Issue (i): Whether the initiation of acquisition proceedings under Chapter XXA was valid in the absence of relevant material establishing a proper basis for the requisite belief under the statute.
Analysis: The statutory precondition for action under section 269C(1) required relevant material having a direct nexus with the belief that the apparent consideration was understated with the prohibited object. The recorded reasons relied on an inspector's report but the report itself was not available for scrutiny and the fair market value was left blank in the reasons. At the stage when the belief was formed, no valuation report had been made and the available circumstances, including tenancy restrictions, lease limitations, and the permission under section 20 of the Urban Land (Ceiling and Regulation) Act, 1976, did not supply a sufficient factual basis for the initiation.

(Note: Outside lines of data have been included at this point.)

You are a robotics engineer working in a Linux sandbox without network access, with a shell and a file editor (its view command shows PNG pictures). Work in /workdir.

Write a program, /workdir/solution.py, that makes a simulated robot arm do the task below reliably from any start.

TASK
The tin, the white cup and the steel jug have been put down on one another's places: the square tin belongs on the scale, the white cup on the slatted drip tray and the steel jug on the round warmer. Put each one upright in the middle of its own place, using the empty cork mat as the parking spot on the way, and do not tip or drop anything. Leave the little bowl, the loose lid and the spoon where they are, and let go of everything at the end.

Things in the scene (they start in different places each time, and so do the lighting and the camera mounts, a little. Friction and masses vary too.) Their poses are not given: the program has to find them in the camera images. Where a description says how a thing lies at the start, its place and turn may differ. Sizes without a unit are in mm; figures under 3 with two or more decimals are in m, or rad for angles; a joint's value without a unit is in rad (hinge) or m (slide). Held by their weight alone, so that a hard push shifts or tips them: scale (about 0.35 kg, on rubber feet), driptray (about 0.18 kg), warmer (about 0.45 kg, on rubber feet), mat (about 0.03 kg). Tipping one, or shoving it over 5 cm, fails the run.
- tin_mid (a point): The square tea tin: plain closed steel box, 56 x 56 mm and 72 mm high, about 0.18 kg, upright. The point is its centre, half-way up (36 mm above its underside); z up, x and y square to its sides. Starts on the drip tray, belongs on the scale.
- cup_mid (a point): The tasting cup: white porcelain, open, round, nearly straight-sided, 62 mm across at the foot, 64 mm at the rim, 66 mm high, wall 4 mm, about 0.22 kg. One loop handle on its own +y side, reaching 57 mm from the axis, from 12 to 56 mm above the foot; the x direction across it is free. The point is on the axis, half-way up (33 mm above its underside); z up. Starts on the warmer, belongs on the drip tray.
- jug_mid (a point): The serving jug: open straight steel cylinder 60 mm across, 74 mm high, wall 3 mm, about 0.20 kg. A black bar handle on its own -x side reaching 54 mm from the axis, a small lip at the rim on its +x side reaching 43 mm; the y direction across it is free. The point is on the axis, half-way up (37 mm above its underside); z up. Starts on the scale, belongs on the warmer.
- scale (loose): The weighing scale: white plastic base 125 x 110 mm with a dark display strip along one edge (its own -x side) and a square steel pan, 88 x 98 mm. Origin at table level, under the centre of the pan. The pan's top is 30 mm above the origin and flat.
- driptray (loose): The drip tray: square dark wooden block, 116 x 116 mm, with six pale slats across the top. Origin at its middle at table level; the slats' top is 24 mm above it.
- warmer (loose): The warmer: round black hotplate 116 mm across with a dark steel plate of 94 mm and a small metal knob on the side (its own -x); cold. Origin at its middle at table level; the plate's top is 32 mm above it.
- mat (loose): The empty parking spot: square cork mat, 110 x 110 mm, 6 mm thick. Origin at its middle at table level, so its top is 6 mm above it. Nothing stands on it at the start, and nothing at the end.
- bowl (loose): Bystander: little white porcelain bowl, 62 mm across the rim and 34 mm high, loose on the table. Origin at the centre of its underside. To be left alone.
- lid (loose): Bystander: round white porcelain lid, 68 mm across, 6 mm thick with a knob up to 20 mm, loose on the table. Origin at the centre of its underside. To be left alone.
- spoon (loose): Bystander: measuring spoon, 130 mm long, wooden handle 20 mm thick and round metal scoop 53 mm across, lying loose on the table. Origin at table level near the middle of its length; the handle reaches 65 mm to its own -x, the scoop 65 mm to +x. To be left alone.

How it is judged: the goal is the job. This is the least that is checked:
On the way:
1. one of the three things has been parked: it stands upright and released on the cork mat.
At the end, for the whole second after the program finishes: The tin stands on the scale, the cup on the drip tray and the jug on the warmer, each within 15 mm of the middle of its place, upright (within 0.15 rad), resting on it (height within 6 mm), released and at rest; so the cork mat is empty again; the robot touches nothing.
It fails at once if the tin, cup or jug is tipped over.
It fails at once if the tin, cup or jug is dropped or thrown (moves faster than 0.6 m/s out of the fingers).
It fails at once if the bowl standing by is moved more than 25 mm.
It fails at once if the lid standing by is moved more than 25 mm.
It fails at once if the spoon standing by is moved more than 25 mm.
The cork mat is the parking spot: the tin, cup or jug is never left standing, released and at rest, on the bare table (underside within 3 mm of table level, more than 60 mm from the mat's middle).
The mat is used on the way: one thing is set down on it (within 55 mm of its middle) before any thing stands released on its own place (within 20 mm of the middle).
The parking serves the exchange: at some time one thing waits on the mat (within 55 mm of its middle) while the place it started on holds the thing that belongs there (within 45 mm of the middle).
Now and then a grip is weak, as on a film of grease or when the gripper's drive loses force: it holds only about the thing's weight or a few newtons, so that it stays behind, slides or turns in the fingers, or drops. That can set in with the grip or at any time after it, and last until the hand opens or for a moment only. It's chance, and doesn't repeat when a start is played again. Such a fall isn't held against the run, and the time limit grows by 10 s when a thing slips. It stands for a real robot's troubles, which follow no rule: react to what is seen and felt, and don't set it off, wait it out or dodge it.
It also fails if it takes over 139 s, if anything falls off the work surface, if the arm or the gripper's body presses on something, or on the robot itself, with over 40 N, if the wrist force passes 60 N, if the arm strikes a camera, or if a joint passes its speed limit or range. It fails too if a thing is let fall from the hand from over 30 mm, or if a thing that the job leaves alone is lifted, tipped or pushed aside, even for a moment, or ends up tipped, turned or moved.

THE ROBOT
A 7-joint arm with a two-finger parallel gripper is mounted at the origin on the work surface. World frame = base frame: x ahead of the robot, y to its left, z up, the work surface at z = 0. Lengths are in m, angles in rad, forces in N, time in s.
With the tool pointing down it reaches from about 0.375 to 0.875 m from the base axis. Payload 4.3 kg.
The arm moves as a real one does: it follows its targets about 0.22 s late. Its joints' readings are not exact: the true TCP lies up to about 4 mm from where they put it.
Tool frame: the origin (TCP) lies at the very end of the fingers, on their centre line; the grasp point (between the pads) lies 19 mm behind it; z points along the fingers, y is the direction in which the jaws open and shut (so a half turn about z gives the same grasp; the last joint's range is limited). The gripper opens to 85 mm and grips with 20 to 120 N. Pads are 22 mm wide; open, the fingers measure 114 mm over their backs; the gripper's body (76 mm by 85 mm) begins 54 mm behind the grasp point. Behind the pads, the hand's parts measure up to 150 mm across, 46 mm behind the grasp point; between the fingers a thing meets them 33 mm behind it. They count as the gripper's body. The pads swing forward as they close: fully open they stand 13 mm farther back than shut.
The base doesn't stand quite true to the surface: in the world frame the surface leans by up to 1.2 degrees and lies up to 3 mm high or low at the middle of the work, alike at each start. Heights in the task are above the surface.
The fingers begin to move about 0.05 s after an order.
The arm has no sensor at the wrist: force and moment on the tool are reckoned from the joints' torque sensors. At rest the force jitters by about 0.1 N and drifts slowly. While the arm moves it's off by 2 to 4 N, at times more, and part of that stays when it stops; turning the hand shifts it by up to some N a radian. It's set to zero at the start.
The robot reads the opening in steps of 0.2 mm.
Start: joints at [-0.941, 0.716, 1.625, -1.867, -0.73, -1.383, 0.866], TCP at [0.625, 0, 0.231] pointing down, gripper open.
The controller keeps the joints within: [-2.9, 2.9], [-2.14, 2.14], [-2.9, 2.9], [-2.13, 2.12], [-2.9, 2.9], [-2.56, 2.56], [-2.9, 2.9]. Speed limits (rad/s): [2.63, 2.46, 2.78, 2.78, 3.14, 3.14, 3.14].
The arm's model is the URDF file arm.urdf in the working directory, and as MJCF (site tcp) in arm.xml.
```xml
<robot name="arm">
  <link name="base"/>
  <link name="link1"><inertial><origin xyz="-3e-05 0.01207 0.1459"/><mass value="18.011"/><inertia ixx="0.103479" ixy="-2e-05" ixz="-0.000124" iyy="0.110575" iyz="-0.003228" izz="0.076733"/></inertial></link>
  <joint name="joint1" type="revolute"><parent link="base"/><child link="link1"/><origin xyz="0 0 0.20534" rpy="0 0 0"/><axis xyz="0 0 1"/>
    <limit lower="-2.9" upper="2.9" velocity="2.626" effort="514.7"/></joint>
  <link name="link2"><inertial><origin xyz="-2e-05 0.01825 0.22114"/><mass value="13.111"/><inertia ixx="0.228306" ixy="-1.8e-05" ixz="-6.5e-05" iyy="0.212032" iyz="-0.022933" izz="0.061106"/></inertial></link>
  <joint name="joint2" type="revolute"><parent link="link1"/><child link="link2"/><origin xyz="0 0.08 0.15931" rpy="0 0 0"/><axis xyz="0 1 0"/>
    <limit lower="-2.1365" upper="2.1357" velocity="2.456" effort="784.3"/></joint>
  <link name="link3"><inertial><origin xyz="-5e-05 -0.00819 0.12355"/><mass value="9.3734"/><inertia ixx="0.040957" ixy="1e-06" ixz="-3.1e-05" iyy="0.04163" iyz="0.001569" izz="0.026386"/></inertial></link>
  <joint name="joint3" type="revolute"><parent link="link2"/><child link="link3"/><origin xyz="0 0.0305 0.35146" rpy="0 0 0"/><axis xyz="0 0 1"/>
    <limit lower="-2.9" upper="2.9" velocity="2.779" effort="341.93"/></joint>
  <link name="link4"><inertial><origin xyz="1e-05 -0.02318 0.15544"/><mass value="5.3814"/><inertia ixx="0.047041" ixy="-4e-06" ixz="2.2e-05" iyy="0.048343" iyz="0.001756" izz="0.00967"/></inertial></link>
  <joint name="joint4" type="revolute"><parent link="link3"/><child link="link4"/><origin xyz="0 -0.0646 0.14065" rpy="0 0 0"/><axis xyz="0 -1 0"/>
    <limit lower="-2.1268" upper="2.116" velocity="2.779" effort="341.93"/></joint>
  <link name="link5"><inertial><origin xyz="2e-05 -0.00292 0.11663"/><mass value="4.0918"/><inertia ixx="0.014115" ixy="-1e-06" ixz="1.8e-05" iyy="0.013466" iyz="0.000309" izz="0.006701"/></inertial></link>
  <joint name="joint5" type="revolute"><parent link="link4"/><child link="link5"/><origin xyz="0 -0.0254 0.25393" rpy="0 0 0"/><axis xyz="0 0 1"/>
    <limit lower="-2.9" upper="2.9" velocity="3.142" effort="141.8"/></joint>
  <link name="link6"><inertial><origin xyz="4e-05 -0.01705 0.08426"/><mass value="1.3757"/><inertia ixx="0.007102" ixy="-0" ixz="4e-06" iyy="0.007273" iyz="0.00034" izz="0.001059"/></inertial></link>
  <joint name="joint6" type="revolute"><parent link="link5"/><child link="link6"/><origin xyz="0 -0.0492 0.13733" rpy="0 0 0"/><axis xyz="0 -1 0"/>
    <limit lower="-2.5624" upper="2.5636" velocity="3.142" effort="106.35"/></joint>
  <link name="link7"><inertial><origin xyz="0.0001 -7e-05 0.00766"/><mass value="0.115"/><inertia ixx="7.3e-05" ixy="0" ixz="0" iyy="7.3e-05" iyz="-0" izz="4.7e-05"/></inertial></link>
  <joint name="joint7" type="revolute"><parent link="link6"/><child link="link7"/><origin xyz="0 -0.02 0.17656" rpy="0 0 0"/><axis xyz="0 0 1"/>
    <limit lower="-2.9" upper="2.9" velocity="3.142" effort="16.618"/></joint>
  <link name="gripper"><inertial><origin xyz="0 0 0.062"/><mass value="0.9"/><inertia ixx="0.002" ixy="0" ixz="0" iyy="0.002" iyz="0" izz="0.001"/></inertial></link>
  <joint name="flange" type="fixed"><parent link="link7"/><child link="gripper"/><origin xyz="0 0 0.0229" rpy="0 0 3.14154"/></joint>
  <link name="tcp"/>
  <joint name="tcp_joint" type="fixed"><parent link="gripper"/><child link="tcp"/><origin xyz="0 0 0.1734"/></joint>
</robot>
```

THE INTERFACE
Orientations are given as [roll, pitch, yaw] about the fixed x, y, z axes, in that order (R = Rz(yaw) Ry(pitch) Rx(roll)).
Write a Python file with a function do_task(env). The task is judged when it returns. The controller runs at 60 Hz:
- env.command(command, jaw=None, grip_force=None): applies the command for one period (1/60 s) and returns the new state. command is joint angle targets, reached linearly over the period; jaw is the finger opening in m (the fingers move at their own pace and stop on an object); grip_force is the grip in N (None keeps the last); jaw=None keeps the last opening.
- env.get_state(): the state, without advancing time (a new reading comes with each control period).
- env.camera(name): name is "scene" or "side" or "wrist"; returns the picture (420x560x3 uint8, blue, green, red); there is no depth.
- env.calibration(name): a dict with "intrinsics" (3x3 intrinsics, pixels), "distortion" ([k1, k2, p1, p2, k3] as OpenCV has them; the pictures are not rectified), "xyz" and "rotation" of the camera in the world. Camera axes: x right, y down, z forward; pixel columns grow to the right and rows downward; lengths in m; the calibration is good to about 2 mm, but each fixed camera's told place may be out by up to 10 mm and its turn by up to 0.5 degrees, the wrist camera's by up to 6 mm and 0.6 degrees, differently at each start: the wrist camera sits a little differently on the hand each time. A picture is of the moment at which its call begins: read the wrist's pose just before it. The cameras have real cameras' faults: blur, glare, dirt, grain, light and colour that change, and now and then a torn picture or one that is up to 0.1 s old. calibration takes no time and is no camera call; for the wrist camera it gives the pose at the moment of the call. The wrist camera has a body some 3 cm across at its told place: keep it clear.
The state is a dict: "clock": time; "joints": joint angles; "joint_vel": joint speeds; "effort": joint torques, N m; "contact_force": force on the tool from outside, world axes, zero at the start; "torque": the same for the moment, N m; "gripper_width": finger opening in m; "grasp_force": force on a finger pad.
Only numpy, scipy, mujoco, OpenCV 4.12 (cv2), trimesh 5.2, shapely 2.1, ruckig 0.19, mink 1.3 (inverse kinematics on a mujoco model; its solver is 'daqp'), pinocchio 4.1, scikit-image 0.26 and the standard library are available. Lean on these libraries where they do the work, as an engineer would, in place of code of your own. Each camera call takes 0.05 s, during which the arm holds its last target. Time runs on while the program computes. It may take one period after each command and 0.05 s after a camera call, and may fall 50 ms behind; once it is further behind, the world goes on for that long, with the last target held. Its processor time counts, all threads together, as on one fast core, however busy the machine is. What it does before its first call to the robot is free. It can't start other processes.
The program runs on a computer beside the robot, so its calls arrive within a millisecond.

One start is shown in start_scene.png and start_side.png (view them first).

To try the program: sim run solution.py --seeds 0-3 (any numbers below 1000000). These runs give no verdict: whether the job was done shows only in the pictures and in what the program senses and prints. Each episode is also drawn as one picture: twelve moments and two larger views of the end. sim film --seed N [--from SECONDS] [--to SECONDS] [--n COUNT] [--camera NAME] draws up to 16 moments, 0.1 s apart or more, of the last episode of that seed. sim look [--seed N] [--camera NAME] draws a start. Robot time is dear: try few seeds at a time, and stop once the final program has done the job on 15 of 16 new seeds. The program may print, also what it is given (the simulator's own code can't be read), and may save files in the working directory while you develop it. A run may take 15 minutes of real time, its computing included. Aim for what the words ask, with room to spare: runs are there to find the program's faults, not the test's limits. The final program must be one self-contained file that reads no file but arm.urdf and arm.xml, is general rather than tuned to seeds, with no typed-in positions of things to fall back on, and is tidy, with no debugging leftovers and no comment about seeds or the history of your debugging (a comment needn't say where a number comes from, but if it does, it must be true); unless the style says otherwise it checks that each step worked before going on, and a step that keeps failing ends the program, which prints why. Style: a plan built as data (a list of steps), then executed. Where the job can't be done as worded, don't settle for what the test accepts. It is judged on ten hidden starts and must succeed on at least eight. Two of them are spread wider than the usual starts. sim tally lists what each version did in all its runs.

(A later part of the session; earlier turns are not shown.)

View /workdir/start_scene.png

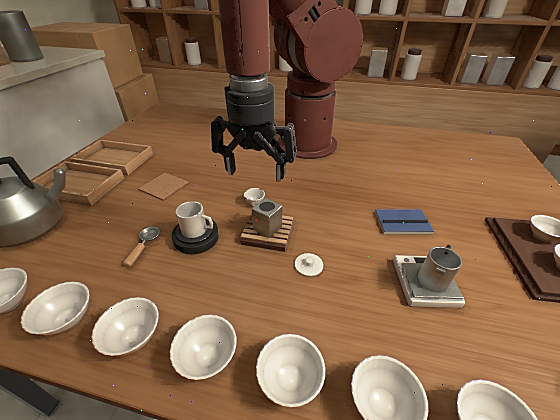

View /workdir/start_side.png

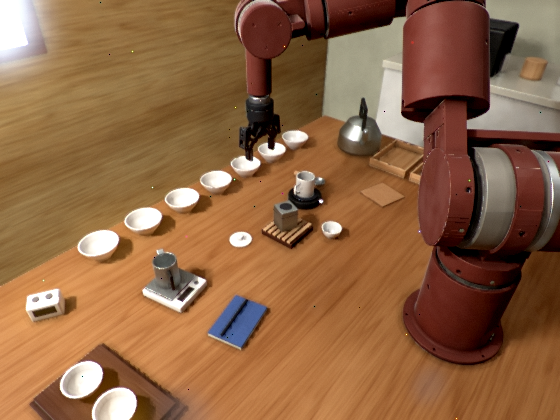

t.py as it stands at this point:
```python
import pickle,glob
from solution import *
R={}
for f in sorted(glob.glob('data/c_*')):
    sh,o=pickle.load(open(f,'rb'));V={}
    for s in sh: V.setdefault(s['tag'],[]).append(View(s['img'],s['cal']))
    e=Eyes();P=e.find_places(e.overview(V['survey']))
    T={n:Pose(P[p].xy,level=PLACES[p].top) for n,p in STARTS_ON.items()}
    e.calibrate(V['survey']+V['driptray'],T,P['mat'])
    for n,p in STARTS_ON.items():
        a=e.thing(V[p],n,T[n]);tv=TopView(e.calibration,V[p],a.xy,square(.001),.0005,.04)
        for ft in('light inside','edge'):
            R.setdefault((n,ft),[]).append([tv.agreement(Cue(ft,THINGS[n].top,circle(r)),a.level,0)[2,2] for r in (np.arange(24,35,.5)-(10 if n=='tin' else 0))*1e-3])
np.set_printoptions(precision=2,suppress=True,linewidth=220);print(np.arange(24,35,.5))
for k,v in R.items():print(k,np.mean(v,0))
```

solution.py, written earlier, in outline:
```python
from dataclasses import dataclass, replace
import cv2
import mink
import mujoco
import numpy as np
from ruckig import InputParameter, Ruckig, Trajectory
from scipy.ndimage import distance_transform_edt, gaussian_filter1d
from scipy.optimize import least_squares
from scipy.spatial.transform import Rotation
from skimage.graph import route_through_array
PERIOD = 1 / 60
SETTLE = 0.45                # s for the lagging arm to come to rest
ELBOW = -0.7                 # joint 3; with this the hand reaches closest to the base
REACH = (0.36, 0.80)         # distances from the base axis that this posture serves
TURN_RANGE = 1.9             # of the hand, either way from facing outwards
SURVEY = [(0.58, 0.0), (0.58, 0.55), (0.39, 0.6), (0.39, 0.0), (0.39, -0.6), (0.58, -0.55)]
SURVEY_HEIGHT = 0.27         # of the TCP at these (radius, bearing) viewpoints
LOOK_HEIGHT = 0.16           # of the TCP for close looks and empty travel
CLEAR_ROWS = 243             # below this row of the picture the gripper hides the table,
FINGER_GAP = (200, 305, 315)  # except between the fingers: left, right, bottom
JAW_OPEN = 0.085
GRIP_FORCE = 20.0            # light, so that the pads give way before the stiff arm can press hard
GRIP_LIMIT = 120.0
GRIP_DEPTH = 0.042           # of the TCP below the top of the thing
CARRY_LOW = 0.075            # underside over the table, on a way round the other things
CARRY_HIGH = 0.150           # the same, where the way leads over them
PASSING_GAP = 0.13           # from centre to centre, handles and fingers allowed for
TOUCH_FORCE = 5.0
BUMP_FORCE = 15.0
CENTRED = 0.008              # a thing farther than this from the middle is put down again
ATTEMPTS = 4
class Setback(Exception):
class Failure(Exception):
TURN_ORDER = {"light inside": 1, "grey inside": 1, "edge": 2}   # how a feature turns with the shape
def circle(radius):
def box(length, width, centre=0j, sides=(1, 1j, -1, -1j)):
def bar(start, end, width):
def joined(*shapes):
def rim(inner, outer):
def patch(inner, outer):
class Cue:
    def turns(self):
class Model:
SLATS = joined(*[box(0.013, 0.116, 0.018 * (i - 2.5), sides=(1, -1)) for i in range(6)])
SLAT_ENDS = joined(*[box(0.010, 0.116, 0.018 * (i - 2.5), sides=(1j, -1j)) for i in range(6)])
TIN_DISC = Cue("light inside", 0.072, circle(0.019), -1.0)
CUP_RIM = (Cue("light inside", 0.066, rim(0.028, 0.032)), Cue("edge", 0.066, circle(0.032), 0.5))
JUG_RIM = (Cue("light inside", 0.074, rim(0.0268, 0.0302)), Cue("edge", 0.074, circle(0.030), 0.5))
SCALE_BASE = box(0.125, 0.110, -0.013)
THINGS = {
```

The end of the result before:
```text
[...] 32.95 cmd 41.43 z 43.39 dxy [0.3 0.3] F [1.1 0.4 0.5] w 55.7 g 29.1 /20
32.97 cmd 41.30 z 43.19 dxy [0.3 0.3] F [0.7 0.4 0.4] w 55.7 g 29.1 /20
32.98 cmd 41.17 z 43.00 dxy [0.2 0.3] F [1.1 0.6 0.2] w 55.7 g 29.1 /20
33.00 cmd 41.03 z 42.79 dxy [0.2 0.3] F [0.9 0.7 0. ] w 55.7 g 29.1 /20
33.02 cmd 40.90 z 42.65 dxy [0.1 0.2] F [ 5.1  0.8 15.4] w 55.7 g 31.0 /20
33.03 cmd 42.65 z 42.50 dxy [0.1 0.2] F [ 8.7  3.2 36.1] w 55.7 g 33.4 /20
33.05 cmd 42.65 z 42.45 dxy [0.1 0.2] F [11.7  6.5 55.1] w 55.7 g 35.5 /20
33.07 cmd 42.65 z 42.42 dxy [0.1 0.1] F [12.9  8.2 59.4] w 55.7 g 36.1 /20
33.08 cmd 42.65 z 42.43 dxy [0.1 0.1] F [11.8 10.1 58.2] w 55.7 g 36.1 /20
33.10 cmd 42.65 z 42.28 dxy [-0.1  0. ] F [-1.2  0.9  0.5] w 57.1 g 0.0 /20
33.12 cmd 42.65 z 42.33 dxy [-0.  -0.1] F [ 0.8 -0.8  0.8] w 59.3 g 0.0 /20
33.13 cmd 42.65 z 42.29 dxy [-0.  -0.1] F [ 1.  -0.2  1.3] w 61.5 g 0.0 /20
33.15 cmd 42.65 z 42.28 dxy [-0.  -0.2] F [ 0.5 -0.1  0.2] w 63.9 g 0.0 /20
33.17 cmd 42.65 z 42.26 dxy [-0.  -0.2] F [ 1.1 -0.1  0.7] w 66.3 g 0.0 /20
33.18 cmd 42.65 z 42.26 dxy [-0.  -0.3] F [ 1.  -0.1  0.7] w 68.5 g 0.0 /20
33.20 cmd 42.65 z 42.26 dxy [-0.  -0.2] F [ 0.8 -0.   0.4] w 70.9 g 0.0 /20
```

Conclusion: The initiation of proceedings was jurisdiction and void ab initio, and was therefore against the Revenue and in favour of the assessee.
Issue (ii): Whether the property's fair market value exceeded the apparent consideration by more than the statutory margin so as to justify acquisition.
Analysis: In valuing tenanted property, the rent-yield method was the appropriate approach where rents could not be enhanced and tenants could not be evicted. The property was heavily burdened by rent control, short lease residue, occupancy by sitting tenants, and liabilities for tenant settlements and improvements. On the appellants' rental basis, the value was far below the apparent consideration; even on the departmental valuation, proper deductions for tenant-related liabilities and reversionary value materially reduced the figure. On the material accepted by the Tribunal, the statutory difference of more than fifteen per cent over the apparent consideration was not established.
Conclusion: The valuation did not support acquisition under section 269F(6), and this issue was decided in favour of the assessee.
Final Conclusion: The acquisition order could not be sustained on either the initiation ground or the valuation ground, and the order was liable to be set aside.
Ratio Decidendi: Acquisition under Chapter XXA can be initiated only on the basis of relevant material showing a live nexus between the facts known to the authority and the statutory belief, and tenanted, rent-controlled property with restrictive lease and transfer conditions must be valued by an approach that reflects those encumbrances before the statutory threshold for acquisition can be treated as satisfied.